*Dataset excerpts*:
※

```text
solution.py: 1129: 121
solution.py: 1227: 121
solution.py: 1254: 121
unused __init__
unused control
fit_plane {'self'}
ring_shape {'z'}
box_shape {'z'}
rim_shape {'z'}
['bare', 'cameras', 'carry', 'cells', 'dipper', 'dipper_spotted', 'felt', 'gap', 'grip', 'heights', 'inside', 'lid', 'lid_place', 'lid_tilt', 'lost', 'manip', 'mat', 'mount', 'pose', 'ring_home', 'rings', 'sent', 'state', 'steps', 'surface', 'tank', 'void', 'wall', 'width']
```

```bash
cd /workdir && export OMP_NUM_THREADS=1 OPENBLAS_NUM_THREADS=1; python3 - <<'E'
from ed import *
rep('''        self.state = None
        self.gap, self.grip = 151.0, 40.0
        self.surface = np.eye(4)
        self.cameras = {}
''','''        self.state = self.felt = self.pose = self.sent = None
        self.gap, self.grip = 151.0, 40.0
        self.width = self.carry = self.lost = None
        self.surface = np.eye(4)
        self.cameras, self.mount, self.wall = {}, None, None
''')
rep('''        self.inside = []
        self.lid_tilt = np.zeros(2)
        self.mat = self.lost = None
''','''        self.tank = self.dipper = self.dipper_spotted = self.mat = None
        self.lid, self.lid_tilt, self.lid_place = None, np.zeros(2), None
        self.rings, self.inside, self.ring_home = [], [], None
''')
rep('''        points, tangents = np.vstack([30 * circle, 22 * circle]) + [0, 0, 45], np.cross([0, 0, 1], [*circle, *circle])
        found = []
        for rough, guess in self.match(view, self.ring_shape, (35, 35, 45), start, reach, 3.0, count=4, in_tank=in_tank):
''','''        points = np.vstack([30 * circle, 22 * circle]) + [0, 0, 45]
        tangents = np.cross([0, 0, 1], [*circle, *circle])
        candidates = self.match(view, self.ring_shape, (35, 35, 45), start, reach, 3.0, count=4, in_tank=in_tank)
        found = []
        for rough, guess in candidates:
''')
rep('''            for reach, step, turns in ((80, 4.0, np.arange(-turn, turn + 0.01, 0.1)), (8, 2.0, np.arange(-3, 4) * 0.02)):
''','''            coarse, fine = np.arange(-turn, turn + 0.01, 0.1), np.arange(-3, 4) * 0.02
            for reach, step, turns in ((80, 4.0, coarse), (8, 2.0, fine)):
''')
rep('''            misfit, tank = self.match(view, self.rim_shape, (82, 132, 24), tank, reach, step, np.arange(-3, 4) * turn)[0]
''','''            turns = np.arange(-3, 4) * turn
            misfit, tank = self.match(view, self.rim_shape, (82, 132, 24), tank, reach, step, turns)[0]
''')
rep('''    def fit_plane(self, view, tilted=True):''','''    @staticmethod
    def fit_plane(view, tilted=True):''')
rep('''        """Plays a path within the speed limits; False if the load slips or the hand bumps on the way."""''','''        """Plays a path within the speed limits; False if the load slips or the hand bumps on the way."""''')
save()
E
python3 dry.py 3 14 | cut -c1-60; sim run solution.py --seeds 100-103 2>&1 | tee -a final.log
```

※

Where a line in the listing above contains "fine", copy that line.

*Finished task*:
''','''            coarse, fine = np.arange(-turn, turn + 0.01, 0.1), np.arange(-3, 4) * 0.02
            for reach, step, turns in ((80, 4.0, coarse), (8, 2.0, fine)):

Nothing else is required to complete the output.